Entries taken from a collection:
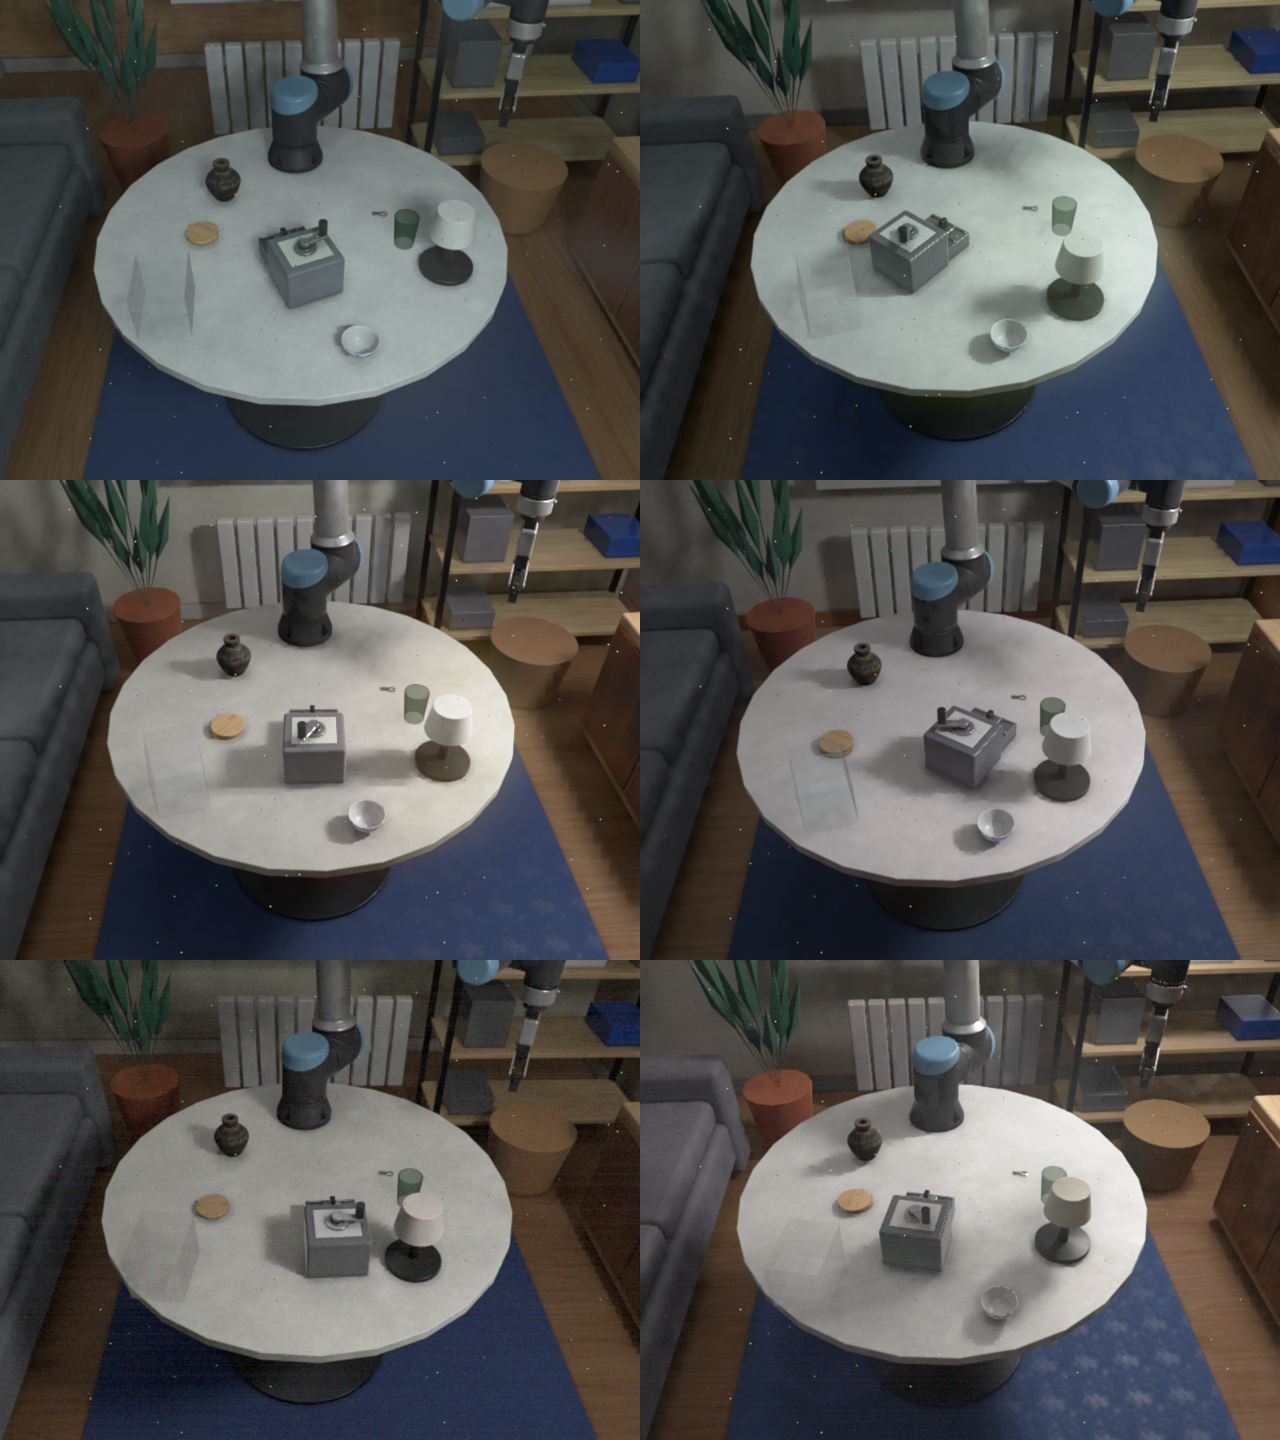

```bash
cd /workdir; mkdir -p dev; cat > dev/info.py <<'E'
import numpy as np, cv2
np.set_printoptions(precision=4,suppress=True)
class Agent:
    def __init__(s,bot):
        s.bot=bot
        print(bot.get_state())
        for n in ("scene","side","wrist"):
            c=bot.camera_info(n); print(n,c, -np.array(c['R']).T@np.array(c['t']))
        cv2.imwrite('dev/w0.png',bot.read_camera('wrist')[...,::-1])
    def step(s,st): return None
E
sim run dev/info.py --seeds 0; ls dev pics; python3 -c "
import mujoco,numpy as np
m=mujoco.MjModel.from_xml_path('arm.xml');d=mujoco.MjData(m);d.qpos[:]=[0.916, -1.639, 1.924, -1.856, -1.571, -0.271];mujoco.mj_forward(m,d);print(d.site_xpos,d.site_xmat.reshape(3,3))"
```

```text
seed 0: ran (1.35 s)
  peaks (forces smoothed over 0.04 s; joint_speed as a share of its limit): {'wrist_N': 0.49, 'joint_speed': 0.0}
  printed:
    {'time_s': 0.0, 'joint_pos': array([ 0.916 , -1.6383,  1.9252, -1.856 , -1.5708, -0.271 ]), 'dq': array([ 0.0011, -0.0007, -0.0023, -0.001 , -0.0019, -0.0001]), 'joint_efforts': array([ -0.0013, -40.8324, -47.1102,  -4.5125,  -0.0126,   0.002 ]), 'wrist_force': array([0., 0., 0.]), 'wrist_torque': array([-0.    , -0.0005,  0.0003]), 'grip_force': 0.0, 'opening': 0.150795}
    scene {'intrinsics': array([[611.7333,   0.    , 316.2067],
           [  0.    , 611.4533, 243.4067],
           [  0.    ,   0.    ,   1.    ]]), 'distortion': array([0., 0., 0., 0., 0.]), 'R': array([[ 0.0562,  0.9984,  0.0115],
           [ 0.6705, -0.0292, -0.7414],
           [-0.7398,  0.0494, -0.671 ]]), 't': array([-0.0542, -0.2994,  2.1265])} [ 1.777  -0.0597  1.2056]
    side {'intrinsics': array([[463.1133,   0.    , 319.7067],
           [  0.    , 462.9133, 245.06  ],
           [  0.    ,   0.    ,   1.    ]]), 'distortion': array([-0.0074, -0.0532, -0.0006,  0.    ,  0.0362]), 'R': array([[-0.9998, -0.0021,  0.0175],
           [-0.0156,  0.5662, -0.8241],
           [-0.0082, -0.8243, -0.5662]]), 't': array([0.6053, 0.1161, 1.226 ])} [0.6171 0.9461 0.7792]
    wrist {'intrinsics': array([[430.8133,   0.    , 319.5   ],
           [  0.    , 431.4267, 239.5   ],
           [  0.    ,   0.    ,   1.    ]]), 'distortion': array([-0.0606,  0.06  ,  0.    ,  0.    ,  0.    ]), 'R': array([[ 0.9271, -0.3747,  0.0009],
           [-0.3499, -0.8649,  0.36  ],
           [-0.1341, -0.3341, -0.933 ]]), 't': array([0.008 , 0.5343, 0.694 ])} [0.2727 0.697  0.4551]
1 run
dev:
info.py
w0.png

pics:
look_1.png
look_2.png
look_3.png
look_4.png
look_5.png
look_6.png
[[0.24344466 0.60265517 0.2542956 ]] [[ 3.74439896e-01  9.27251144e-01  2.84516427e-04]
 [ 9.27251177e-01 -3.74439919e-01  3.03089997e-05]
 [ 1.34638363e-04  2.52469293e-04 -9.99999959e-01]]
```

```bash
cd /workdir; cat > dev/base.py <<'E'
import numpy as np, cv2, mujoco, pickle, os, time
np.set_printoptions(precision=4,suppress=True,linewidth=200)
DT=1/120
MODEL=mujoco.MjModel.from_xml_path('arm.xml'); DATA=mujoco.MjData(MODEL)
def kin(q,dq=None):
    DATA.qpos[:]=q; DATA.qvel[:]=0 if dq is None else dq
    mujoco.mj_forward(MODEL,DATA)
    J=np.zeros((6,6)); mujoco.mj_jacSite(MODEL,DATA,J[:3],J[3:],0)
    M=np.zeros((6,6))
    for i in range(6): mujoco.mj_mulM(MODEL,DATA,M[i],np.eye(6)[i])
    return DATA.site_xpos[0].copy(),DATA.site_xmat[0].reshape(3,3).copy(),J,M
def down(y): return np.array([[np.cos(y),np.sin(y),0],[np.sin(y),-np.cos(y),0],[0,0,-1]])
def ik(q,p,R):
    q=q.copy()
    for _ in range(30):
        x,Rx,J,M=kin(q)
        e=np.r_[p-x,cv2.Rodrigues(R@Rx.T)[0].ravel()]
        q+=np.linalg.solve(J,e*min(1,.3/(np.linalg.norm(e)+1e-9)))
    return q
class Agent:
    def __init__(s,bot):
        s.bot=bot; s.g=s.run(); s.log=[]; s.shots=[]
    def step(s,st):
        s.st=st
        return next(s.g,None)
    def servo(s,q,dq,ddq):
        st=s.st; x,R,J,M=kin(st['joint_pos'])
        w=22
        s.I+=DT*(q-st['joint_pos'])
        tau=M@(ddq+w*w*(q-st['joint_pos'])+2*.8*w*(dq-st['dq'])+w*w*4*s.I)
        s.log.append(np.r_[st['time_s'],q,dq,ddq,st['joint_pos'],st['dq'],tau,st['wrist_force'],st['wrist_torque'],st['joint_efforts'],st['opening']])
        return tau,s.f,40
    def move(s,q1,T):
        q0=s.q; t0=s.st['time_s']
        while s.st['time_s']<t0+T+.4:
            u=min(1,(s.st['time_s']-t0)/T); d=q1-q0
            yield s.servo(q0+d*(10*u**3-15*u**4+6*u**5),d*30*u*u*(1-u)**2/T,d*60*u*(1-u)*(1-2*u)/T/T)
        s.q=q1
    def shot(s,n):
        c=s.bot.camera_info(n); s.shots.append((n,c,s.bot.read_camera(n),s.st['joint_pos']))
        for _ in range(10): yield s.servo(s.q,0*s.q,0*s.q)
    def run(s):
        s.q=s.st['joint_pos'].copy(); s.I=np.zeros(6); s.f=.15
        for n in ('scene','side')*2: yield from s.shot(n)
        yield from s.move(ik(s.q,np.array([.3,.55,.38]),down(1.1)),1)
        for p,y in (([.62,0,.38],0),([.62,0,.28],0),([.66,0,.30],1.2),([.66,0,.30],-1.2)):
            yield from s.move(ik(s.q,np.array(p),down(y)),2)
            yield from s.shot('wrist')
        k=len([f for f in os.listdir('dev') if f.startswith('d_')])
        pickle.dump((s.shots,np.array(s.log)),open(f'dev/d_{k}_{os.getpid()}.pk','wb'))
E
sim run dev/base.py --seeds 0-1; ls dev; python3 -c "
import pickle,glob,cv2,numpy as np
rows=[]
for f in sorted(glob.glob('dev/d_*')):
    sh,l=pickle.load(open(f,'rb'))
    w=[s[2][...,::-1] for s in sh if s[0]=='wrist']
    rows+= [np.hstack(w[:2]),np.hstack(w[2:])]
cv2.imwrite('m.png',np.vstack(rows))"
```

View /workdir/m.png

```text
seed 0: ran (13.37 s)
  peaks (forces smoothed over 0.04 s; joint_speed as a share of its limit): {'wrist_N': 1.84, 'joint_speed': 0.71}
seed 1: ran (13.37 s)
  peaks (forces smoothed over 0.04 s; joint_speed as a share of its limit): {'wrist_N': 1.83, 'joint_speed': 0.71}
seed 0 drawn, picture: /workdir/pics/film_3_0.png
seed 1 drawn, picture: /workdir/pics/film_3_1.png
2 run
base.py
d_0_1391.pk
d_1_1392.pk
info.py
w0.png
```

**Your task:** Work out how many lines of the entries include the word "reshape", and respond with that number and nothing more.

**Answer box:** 2